This episode is centered on the history and beliefs around the Tree of Life. Featuring an interview with author and educator Stephanie Kaza, whose book CONVERSATIONS WITH TREES and practice in Buddhism lend insight into ways to find ecological sanity and peace of mind. We also honor our mothers, and all mothers and mother-figures of all forms.

Dr. Stephanie Kaza is Professor Emerita of Environmental Studies at the University of Vermont and former Director of the UVM Environmental Program. She co-founded the Environmental Council at UVM and served as faculty director for the Sustainability Faculty Fellows program. In 2011 Dr. Kaza received the UVM George V. Kidder Outstanding Faculty Award for excellence in teaching. Kaza received a prestigious Religion and Science course award from the Templeton Foundation for her course on Buddhism and Ecology. She lectures widely on topics of Buddhism and the environment.
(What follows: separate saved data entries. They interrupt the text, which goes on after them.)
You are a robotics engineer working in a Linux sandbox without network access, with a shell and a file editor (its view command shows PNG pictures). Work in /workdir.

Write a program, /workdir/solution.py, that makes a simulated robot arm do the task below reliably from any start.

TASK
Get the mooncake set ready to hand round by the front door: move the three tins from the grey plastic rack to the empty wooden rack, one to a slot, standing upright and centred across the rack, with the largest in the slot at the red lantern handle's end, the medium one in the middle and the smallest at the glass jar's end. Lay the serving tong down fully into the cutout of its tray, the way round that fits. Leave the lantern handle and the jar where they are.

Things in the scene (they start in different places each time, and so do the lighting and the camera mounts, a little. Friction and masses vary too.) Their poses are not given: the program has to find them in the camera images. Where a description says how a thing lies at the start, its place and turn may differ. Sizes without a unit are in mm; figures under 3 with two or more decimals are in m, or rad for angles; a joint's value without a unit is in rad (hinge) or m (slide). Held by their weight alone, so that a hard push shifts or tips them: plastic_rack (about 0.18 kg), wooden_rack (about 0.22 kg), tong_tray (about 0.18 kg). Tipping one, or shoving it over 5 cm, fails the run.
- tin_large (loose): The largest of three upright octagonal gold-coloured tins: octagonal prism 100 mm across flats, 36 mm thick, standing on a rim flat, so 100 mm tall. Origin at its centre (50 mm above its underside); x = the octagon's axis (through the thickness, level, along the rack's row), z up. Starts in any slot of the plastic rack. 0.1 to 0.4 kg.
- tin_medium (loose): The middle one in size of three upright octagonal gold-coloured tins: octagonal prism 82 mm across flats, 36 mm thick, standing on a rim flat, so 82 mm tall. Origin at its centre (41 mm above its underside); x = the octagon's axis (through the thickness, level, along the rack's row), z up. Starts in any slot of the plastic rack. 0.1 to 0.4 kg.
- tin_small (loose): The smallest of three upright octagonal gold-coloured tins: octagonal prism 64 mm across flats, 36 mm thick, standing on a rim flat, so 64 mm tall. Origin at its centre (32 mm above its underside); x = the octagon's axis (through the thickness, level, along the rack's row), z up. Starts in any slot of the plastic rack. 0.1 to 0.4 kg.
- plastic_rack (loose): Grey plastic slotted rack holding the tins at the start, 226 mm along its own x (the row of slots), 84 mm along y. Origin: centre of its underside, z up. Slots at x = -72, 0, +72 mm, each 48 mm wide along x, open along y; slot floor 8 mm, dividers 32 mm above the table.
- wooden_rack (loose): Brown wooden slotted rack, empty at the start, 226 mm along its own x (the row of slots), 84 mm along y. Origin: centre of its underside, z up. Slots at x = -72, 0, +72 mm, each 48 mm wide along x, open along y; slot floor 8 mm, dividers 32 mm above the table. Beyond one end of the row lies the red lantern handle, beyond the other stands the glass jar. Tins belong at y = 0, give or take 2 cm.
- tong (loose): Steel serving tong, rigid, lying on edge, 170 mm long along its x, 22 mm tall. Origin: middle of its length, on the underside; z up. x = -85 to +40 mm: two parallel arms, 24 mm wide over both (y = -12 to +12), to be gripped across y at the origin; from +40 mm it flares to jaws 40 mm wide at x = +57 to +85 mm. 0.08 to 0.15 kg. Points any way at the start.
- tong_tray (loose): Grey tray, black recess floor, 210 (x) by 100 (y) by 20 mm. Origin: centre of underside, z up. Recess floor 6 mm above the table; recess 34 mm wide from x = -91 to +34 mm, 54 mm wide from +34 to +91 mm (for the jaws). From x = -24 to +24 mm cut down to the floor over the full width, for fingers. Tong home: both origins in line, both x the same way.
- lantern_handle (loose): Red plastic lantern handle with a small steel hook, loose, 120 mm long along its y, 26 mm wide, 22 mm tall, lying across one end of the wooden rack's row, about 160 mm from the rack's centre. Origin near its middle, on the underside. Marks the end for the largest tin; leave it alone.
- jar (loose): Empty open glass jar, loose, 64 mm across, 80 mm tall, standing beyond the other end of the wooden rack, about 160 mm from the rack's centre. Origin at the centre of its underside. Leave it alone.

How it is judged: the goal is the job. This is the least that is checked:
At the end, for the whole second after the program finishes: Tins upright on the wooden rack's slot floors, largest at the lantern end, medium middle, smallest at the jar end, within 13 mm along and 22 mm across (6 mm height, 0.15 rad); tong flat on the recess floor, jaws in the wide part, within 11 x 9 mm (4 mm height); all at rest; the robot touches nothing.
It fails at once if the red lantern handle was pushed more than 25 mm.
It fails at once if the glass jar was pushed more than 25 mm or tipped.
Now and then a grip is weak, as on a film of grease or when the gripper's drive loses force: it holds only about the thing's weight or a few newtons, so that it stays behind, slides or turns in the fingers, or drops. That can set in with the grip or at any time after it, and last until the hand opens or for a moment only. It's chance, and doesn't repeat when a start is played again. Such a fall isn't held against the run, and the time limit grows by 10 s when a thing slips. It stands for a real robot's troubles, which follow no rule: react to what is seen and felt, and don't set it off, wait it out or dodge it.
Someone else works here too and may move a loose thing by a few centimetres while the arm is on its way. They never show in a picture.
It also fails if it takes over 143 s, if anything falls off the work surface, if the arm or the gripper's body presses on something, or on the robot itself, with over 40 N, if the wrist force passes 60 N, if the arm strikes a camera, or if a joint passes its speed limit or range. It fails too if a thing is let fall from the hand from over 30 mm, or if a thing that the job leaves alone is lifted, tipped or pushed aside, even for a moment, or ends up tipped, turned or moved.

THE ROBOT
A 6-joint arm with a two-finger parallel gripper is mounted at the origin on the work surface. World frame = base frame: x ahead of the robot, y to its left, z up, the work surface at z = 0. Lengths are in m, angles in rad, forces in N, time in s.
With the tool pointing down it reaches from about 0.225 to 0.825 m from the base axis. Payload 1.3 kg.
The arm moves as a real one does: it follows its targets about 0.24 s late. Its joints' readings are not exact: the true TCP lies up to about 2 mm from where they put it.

Kaza is a long-time practitioner of Soto Zen Buddhism, with training at Green Gulch Zen Center, California, and further study with Thich Nhat Hanh, Joanna Macy, and John Daido Loori.  She was lay ordained by Kobun Chino Ottogawa in the late 1980s and applied her understanding of Buddhism as a member of the International Christian-Buddhist Theological Encounter group. She is the author of the books A WILD LOVE FOR THE WORLD, GREEN BUDDHISM: PRACTICE AND COMPASSIONATE ACTON IN UNCERTAIN TIMES, CONVERSATIONS WITH TREES, MINDFULLY GREEN: A PERSONAL AND SPIRITUAL GUIDE TO WHOLE EARTH THINKING, and others. 

Also much gratitude and endless love to our mothers, Miriam Robinson, Anne-Marie Roach and Jackie Vandenberg for sharing their sapling stories, and for everything.